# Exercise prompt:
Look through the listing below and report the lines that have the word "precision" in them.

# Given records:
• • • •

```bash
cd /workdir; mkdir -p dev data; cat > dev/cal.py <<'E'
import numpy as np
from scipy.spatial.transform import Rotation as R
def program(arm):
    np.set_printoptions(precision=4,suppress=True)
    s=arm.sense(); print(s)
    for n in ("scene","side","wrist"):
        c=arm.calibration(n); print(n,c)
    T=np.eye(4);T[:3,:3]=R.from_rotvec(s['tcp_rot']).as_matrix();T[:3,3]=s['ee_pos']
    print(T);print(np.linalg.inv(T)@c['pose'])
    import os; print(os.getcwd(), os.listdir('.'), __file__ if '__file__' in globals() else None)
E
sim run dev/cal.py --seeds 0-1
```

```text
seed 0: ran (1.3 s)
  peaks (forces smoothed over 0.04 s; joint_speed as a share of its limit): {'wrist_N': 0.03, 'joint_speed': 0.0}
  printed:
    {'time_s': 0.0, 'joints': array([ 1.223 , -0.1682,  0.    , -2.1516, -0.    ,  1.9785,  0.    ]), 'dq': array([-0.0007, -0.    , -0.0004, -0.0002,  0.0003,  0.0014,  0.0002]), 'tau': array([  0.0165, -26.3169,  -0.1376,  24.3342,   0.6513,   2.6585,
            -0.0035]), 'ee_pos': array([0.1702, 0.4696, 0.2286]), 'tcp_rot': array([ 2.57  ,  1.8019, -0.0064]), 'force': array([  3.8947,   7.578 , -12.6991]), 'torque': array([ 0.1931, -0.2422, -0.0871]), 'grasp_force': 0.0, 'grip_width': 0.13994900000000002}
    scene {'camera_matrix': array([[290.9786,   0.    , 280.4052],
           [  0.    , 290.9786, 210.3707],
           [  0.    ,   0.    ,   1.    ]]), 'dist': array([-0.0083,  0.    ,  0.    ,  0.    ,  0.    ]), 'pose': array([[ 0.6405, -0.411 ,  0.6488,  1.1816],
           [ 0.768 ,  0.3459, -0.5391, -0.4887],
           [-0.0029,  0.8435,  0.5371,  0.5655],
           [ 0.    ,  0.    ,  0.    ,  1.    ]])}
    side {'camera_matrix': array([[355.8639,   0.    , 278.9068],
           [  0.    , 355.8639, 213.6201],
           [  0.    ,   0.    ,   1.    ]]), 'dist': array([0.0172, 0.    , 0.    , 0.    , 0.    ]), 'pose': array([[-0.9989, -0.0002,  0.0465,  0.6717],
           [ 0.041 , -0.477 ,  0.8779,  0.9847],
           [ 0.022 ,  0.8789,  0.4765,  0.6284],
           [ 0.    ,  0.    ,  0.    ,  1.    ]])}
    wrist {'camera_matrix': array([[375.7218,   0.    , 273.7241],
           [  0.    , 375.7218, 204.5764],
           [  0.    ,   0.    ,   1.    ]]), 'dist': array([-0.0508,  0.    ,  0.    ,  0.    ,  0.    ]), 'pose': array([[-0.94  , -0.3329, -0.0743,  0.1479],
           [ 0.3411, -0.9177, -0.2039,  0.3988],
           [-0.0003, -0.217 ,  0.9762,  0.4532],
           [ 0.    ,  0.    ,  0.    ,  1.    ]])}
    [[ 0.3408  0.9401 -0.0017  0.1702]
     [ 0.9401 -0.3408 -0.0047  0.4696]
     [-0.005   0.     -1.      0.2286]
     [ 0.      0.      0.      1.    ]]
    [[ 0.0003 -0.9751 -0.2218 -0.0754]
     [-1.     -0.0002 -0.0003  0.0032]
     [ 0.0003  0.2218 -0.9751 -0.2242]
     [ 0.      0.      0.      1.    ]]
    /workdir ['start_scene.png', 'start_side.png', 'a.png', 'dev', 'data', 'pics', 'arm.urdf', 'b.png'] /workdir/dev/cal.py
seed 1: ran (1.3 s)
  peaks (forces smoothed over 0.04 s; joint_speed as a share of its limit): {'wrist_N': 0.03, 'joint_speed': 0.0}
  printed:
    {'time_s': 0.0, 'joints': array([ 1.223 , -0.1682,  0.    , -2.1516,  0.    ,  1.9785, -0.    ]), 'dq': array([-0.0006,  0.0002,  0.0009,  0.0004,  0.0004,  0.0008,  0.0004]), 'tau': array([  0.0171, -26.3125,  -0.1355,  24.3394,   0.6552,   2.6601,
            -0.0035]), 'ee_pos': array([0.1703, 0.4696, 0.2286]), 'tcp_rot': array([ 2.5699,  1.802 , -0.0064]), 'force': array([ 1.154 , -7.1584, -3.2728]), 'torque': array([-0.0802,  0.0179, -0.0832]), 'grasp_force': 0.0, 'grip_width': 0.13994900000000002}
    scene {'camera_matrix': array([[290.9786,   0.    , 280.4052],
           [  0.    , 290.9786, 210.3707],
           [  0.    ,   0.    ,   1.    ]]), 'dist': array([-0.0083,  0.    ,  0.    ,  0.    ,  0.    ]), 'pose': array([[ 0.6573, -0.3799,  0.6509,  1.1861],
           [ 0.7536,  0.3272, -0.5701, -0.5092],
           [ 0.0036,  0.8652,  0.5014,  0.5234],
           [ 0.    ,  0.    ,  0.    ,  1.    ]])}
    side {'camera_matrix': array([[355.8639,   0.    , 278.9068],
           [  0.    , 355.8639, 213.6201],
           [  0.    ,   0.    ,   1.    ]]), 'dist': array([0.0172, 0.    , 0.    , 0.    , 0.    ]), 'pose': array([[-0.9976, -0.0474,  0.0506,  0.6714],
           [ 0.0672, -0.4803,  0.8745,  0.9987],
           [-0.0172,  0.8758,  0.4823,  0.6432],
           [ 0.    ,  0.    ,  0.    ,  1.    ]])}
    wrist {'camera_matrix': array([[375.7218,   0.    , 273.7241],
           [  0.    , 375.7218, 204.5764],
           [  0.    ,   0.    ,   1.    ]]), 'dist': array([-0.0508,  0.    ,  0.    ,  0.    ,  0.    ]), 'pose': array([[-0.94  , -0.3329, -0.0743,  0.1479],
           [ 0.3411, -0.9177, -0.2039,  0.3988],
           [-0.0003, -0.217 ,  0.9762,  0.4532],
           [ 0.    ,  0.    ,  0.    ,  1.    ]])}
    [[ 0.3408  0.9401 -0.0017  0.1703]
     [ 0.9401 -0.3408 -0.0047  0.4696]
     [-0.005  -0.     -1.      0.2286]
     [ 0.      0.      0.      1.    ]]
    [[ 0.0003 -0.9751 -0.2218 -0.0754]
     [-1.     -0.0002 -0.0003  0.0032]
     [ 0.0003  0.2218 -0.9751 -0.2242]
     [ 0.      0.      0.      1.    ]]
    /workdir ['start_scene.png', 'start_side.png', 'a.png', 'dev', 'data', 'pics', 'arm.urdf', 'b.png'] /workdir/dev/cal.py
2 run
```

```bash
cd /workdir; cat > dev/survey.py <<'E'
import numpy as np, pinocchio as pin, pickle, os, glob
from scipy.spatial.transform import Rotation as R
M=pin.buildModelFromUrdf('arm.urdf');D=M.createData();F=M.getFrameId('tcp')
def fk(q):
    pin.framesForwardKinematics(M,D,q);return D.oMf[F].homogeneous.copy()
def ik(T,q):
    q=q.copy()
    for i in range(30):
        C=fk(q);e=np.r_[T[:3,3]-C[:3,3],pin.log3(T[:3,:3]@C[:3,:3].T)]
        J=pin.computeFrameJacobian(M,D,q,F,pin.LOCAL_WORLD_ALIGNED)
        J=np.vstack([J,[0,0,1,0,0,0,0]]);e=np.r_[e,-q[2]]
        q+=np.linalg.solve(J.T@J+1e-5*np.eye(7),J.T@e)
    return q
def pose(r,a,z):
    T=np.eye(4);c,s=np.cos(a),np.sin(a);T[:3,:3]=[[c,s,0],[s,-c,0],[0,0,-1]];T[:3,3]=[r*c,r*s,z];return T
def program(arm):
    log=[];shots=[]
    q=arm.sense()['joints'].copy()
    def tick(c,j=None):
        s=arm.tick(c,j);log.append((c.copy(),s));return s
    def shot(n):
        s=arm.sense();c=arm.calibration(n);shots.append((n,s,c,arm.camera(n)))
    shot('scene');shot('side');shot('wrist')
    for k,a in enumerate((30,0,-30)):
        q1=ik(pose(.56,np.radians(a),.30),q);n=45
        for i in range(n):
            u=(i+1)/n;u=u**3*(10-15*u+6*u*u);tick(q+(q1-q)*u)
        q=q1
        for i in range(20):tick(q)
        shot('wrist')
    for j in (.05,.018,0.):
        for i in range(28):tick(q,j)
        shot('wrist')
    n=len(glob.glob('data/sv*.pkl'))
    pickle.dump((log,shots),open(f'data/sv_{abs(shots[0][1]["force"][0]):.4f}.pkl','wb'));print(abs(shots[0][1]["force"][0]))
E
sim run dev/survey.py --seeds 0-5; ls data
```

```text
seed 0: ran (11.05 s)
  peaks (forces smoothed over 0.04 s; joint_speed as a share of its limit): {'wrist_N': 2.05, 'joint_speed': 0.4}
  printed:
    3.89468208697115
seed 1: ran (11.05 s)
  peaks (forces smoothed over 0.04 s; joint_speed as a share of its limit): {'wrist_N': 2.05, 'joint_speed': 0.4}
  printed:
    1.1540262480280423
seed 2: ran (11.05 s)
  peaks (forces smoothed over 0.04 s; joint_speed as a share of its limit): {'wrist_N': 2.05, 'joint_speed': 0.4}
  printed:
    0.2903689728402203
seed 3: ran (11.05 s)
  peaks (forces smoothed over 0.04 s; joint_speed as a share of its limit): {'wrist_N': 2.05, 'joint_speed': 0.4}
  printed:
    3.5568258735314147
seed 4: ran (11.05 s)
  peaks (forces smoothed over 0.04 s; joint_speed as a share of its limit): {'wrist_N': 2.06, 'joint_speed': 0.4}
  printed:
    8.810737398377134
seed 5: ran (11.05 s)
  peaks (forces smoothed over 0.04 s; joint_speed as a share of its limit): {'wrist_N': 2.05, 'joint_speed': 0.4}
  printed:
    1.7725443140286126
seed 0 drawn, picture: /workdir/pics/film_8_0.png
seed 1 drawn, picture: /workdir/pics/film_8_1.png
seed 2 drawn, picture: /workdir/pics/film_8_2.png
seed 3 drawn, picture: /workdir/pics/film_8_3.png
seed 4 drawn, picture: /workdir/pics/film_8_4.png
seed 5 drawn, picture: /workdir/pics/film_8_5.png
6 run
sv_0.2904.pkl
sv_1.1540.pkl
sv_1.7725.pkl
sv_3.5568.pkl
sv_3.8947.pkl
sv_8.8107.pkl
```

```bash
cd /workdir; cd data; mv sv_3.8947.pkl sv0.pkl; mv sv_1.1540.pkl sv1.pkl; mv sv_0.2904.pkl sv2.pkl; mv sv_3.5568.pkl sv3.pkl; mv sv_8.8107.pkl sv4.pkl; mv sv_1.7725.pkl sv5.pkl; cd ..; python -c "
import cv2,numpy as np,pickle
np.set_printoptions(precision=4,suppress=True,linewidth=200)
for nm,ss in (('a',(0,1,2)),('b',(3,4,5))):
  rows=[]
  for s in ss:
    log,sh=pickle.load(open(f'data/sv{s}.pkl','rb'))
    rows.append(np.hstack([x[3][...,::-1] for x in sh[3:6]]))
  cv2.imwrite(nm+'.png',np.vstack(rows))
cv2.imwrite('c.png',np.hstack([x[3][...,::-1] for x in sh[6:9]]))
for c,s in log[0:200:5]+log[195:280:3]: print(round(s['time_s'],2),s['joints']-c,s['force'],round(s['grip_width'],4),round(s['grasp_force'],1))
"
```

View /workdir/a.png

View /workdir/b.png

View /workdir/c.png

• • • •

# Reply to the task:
    np.set_printoptions(precision=4,suppress=True)
np.set_printoptions(precision=4,suppress=True,linewidth=200)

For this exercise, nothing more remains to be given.